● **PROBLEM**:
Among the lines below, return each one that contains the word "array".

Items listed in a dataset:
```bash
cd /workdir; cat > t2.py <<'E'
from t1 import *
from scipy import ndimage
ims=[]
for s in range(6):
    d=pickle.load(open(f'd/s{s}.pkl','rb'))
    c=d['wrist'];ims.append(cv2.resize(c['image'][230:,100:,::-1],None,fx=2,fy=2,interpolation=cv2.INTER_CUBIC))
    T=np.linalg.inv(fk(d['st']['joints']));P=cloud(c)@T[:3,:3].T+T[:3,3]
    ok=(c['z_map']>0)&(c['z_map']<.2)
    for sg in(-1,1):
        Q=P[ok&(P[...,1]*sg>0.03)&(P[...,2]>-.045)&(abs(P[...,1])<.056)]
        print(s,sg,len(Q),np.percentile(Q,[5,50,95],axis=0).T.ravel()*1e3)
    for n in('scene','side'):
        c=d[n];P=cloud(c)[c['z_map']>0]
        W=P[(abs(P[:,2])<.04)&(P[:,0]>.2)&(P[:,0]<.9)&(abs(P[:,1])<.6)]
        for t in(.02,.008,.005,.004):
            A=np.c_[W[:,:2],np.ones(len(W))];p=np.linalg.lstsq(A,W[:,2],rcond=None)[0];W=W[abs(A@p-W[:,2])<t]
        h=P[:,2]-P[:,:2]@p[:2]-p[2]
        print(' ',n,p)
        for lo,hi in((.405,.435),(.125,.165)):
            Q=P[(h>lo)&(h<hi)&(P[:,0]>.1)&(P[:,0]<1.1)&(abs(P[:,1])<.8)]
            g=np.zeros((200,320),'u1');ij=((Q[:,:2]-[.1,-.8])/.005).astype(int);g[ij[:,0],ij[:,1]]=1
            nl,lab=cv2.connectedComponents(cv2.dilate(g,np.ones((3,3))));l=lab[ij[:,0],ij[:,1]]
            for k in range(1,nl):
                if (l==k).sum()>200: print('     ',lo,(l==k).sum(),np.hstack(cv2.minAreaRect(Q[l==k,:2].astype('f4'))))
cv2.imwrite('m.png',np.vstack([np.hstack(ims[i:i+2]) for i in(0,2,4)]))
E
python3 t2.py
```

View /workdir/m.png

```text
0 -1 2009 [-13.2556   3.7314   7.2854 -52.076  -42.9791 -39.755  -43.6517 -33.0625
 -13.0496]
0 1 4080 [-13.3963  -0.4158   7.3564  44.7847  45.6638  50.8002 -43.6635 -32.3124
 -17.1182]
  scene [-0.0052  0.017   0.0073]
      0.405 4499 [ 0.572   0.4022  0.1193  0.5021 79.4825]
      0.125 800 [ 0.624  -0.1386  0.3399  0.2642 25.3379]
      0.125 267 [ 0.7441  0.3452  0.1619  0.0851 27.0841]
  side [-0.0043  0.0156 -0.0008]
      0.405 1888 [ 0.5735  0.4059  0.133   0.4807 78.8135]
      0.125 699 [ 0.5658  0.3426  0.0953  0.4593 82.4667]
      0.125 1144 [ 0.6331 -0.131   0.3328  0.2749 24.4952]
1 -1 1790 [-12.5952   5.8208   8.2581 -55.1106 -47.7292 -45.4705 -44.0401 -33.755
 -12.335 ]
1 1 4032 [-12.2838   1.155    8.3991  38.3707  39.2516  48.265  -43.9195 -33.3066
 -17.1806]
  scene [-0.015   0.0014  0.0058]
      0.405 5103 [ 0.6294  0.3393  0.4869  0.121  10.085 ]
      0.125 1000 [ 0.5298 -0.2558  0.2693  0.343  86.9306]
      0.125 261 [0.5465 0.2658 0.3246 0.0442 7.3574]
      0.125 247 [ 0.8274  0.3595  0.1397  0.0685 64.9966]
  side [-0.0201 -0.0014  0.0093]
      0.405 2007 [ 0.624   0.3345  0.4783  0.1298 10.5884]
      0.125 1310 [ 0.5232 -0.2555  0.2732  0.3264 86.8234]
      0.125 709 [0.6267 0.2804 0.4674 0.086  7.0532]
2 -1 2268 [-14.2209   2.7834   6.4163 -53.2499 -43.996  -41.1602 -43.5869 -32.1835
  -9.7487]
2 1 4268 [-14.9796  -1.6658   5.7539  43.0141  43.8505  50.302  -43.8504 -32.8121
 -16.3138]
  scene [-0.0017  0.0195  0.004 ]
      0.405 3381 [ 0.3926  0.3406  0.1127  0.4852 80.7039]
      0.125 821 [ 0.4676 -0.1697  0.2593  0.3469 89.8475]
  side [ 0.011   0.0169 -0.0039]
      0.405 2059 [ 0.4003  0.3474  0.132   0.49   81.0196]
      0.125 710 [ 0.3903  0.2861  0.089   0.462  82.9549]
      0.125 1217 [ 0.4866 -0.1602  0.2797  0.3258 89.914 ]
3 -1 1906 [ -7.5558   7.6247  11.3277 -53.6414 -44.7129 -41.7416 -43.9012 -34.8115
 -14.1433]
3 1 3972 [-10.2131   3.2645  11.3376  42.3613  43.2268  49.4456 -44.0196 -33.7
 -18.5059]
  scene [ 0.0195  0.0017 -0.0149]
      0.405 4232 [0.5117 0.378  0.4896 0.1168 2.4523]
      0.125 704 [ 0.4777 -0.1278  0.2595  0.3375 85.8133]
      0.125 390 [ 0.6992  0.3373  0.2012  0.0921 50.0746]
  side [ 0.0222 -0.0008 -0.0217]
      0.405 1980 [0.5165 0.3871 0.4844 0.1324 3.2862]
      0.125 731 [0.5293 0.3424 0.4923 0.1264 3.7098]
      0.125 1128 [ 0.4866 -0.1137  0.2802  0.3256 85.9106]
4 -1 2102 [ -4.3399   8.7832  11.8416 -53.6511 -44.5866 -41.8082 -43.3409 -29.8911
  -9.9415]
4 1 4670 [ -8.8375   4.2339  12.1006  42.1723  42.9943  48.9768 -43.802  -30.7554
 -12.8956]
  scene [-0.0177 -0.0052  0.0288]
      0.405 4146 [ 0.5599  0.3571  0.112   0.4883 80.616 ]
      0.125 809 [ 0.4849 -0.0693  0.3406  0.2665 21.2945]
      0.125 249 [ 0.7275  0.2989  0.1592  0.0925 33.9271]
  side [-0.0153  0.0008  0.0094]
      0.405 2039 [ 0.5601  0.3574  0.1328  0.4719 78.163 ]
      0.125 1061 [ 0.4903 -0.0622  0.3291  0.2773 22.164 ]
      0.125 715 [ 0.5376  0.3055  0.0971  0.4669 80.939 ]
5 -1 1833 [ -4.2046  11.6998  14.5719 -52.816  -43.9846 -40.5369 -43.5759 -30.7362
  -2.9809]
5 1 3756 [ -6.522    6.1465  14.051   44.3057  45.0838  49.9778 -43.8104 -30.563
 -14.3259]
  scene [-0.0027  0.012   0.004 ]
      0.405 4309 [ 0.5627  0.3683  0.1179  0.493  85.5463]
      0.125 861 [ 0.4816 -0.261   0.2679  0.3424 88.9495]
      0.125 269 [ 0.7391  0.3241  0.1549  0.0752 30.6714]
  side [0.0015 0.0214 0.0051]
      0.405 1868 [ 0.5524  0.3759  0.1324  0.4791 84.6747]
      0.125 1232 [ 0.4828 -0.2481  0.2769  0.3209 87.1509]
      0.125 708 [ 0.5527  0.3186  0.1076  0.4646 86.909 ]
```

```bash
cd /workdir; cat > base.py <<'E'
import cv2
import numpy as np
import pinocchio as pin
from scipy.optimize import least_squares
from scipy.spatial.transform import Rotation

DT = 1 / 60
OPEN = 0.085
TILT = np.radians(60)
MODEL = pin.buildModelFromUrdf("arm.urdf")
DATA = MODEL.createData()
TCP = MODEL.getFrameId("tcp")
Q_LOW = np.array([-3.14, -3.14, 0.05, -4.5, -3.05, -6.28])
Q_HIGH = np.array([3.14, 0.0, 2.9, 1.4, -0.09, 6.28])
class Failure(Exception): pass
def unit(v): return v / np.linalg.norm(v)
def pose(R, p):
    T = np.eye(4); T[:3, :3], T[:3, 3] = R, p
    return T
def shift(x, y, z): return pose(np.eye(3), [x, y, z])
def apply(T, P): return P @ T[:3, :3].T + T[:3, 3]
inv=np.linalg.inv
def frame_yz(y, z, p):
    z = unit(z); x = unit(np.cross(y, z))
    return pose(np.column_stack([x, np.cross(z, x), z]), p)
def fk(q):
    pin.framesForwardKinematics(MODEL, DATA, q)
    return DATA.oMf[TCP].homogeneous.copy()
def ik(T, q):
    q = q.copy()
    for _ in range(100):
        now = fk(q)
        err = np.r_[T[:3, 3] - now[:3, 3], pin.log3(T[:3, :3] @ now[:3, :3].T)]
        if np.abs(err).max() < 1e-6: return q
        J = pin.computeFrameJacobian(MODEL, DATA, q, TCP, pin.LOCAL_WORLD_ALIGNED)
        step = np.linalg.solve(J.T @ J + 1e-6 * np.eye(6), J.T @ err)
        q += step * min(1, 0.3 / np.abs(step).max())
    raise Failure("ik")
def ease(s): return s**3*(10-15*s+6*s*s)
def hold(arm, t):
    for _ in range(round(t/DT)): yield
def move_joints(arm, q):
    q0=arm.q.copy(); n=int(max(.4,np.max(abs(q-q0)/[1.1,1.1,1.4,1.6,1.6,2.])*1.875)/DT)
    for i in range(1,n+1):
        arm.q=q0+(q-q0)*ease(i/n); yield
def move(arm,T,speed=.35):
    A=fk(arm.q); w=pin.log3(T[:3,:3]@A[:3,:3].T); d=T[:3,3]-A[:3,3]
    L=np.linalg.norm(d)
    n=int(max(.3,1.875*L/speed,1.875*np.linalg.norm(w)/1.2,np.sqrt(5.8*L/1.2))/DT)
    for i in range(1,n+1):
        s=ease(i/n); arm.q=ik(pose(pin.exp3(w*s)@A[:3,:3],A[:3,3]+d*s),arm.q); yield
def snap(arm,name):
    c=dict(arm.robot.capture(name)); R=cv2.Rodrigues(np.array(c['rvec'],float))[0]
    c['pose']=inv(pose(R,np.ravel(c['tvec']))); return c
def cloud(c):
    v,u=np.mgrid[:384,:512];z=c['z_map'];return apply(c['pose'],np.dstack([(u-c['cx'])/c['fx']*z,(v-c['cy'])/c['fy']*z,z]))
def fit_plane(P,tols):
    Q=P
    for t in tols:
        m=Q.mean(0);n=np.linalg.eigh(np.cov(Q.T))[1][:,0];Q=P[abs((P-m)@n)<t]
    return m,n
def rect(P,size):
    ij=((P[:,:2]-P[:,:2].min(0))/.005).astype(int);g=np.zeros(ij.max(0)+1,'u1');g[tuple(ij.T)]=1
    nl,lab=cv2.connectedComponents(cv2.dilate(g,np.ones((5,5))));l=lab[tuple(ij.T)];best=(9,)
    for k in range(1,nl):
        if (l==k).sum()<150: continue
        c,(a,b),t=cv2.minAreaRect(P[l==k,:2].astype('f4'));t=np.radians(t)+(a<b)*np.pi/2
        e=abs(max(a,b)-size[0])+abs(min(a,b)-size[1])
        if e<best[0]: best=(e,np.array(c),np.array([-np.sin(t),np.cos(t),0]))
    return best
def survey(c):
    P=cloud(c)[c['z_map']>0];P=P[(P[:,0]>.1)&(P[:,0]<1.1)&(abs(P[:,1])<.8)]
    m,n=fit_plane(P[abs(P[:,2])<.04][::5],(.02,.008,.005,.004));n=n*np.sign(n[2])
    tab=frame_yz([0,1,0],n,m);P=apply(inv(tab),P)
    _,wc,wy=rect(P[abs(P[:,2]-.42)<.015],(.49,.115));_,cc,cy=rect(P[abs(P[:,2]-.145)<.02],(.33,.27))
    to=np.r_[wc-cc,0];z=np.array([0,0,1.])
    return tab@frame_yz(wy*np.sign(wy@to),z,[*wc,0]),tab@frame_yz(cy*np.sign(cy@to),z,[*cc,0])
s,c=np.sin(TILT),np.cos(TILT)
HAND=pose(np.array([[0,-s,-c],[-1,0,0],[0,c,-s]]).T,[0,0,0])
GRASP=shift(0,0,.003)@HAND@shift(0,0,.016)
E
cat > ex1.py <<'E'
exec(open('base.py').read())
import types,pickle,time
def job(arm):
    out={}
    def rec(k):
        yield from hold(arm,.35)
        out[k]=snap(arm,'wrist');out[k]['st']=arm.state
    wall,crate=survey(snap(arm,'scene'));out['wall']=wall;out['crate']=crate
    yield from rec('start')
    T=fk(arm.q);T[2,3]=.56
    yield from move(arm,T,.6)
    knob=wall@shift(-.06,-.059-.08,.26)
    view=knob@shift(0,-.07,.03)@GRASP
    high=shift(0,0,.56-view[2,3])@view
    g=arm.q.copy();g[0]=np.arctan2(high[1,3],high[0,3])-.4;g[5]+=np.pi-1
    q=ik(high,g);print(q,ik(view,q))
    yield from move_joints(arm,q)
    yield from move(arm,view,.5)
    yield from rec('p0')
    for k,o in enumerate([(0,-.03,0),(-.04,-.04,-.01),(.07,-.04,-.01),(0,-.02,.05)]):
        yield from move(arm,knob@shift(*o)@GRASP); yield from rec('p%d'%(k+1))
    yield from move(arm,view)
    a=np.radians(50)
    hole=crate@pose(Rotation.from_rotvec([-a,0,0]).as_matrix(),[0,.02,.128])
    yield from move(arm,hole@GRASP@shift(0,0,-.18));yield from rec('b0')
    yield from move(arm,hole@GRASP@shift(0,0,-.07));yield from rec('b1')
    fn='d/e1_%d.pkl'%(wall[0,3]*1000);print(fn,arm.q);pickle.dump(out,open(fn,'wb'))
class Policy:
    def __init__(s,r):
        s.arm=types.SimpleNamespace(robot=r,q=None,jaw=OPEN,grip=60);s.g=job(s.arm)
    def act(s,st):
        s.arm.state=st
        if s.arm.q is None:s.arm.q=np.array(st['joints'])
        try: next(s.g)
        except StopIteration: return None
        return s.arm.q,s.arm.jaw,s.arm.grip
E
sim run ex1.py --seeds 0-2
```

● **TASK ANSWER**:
Q_LOW = np.array([-3.14, -3.14, 0.05, -4.5, -3.05, -6.28])
Q_HIGH = np.array([3.14, 0.0, 2.9, 1.4, -0.09, 6.28])
    c=dict(arm.robot.capture(name)); R=cv2.Rodrigues(np.array(c['rvec'],float))[0]
        if e<best[0]: best=(e,np.array(c),np.array([-np.sin(t),np.cos(t),0]))
    to=np.r_[wc-cc,0];z=np.array([0,0,1.])
HAND=pose(np.array([[0,-s,-c],[-1,0,0],[0,c,-s]]).T,[0,0,0])
        if s.arm.q is None:s.arm.q=np.array(st['joints'])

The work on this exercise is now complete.